The midnight raid, popularly known as the “Boston Tea Party,” was in protest of the British Parliament's Tea Act of 1773, a bill designed to save the faltering East India Company by greatly reducing its tea tax and granting it a virtual monopoly on the American tea trade. In simpler terms, the Boston Tea Party occurred as a result of “taxation without representation, but the cause is more complex than that. American settlers believed that Britain was unfairly taxing them to pay for the expenses incurred during the French and Indian War. In addition, the settlers believed that Parliament had no right to tax them because the American colonies were not represented in Parliament.
On Sunday, November 28, the Dartmouth, which carries 114 boxes of tea, arrives at Boston Harbor. A meeting, open to all Bostonians and anyone from neighboring cities who choose to attend (a group identified as the Corps), is convened at Faneuil Hall. When the crowd swells up, it is transferred to Old South Meeting House. The Corps speaks, demanding that tea be returned, and the assembly appoints a 25-man guard to protect Griffin's Wharf.

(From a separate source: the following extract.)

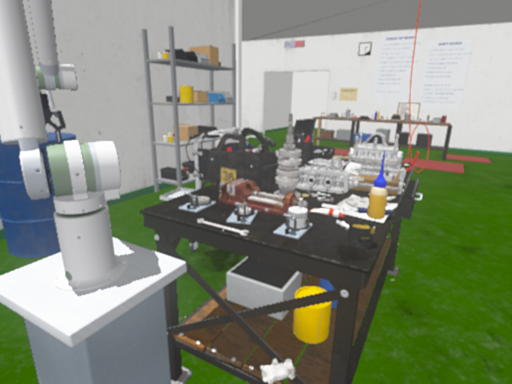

Everyone knows the Boston tea party, right? King George III of England imposed another tax on American settlers, this time on the most basic and necessary product of tea. It was the last act before the boiler of revolution began to overflow. Therefore, the company could sell the tea at a lower price than usual in the United States or Great Britain; it could sell less than to anyone else. As mentioned earlier, the tea that was thrown into the port did not belong to the crown or to England, but to a private British entity, the East India Company.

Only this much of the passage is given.